7. Implications and Future Directions

  • How it changes the landscape
  • Provides a common formal language (POMDP, hybrid action space) and taxonomies that allow researchers to compare methods across domains and to design RL signals that target specific agentic capabilities (Sections 2–3).
  • Positions RL—not just SFT or prompting—as the central mechanism to internalize planning, memory control, and tool reasoning, leading to adaptive, stateful agents (Sections 3–4).
  • Follow-up research enabled
  • Long-horizon credit assignment: step-/segment-level reward modeling, verifiable process rewards, selective rollouts (e.g., GRESO), and hierarchical RL to scale depth (Sections 3.2, 3.7; Table 2).
  • Meta-reflection: learning “how to reflect” as a meta-policy, dynamically choosing reflection modes based on task difficulty and long-term outcomes (Section 3.4 “Prospective”).
  • Structured memory under RL: graph/temporal memory with RL-managed insert/update/delete/link operations (Section 3.3 “Prospective”).
  • Co-evolving environments: automated reward modeling and curriculum/task generation (e.g., EnvGen) to sustain learning flywheels (Section 6.3).
  • Cross-domain RL scaling: principled recipes (e.g., Polaris), multi-domain curricula (Guru data), and efficiency advances (LitePPO, dynamic fine-tuning) (Section 6.2; Table 2).
  • Practical applications
  • Deep research assistants that plan, browse, verify, and synthesize reports (Section 4.1).
  • Autonomous software engineers and MLE agents operating over repos, IDEs, and pipelines (Sections 4.2, 4.8).
  • Math and formal reasoning assistants with verifiable proofs and traceable subgoals (Section 4.3).
  • GUI operators for desktop/mobile/web automation; VLM agents for image/video/3D reasoning and control; embodied navigation/manipulation (Sections 4.4–4.6).
  • Multi-agent systems that coordinate specialized LLMs with RL for debate, planning, and execution (Section 4.7).
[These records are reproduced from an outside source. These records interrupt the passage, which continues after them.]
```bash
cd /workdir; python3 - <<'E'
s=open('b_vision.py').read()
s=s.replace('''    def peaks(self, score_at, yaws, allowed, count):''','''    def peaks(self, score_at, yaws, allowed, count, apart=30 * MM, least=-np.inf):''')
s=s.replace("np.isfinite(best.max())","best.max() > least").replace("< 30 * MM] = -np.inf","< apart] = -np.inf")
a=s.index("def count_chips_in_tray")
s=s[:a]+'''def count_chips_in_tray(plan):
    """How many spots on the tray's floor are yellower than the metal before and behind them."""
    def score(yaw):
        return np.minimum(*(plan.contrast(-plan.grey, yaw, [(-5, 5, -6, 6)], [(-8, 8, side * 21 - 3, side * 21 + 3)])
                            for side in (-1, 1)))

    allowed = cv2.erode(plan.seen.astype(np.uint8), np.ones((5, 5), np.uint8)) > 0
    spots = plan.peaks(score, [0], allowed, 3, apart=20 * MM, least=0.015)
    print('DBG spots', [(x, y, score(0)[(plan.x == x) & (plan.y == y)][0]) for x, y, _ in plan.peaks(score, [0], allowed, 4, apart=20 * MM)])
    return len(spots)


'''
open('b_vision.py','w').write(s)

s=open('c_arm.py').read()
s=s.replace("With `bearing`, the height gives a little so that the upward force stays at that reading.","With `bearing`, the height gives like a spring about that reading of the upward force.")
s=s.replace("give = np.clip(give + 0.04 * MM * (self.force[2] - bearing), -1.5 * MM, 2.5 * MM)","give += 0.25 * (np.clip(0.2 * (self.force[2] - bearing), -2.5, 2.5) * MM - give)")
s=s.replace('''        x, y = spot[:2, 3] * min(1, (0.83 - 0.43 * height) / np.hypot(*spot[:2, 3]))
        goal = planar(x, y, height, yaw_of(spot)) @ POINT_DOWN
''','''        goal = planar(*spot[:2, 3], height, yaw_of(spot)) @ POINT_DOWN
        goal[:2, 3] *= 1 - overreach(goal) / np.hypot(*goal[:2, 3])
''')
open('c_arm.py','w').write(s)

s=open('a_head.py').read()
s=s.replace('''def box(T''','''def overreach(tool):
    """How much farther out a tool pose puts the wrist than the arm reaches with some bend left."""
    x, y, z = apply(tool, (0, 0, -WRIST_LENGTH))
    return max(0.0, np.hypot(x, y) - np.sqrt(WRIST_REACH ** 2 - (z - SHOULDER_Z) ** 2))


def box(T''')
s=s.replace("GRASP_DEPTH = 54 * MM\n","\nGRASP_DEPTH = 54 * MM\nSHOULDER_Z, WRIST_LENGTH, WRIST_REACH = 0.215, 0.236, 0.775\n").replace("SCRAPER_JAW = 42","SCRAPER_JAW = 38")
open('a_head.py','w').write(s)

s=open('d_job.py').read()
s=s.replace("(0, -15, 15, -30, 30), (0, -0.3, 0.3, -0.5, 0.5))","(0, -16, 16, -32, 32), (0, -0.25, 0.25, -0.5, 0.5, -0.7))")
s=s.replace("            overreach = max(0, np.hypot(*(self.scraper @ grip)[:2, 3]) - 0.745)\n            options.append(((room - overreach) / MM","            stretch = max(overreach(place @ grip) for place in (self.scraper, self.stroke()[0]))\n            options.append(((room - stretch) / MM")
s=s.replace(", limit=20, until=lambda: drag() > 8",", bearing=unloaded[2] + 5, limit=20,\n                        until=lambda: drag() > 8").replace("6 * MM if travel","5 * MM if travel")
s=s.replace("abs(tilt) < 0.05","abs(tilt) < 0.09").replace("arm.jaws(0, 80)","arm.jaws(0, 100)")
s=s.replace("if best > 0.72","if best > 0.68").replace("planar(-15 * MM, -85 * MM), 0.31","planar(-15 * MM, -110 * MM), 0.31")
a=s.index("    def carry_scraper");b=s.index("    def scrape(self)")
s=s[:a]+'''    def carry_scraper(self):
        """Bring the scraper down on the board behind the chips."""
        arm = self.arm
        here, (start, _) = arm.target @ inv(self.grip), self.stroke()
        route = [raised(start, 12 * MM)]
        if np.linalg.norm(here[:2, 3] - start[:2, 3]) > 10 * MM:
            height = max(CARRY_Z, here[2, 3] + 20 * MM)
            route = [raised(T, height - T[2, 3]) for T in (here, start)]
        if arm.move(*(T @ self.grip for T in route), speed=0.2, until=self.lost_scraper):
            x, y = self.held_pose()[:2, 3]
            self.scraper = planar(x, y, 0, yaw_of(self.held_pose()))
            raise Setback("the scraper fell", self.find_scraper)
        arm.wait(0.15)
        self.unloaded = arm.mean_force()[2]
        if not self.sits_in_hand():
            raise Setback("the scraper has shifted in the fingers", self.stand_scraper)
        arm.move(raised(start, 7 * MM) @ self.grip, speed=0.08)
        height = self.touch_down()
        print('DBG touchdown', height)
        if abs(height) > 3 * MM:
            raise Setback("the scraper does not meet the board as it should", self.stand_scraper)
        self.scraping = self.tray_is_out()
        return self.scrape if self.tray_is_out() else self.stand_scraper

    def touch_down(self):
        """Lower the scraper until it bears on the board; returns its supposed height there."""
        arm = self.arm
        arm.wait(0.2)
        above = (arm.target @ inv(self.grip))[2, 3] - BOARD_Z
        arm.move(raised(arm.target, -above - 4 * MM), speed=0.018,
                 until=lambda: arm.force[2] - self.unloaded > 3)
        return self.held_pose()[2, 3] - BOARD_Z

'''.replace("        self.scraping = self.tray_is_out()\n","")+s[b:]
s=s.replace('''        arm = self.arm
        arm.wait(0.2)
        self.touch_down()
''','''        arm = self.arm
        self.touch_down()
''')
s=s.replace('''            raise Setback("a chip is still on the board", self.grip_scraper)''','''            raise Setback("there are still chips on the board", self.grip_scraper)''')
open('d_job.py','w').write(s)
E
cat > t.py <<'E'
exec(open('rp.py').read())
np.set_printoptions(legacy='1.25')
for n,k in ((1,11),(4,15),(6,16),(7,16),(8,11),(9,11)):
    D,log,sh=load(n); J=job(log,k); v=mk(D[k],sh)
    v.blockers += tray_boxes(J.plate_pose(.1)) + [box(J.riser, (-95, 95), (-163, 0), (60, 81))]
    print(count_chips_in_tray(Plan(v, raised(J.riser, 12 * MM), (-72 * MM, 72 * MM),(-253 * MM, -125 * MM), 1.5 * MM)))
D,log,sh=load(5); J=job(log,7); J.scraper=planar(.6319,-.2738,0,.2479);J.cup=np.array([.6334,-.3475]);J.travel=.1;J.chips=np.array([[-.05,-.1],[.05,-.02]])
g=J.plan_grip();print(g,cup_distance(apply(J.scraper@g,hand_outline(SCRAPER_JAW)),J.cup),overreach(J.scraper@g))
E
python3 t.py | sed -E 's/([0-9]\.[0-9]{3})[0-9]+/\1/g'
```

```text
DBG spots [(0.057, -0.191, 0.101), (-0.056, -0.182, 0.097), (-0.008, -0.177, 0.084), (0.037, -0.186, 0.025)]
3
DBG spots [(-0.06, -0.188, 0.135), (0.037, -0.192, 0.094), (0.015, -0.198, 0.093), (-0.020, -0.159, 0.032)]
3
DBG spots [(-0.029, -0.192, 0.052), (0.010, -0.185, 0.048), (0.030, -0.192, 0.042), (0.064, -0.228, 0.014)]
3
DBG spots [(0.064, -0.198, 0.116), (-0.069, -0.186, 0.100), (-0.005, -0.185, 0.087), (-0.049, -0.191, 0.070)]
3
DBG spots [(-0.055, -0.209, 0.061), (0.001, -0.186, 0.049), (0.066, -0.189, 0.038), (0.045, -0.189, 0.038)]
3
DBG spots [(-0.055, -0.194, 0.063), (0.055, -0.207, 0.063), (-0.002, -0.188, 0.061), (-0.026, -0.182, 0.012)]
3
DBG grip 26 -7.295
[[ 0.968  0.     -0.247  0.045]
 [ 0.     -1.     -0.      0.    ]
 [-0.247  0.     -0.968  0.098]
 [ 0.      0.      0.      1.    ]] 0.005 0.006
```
Key figures/tables to skim if you only have minutes: - Figure 2 (paradigm shift): shows the jump from text-only RL to dynamic agent RL with tools, memory, and environments. - Table 1 (PBRFT vs Agentic RL): one-shot vs. long-horizon POMDP. - Table 2 (RL algorithms): quick map of PPO/DPO/GRPO ecosystems. - Figure 5 (tool use evolution) and Table 3 (memory designs): how RL “wires in” agentic capabilities. - Tables 4–7 (task-specific ecosystems): what’s been tried where—and with what signals.

Overall, this survey supplies the conceptual scaffolding, algorithmic menu, and empirical landscape needed to build, study, and benchmark truly agentic LLMs.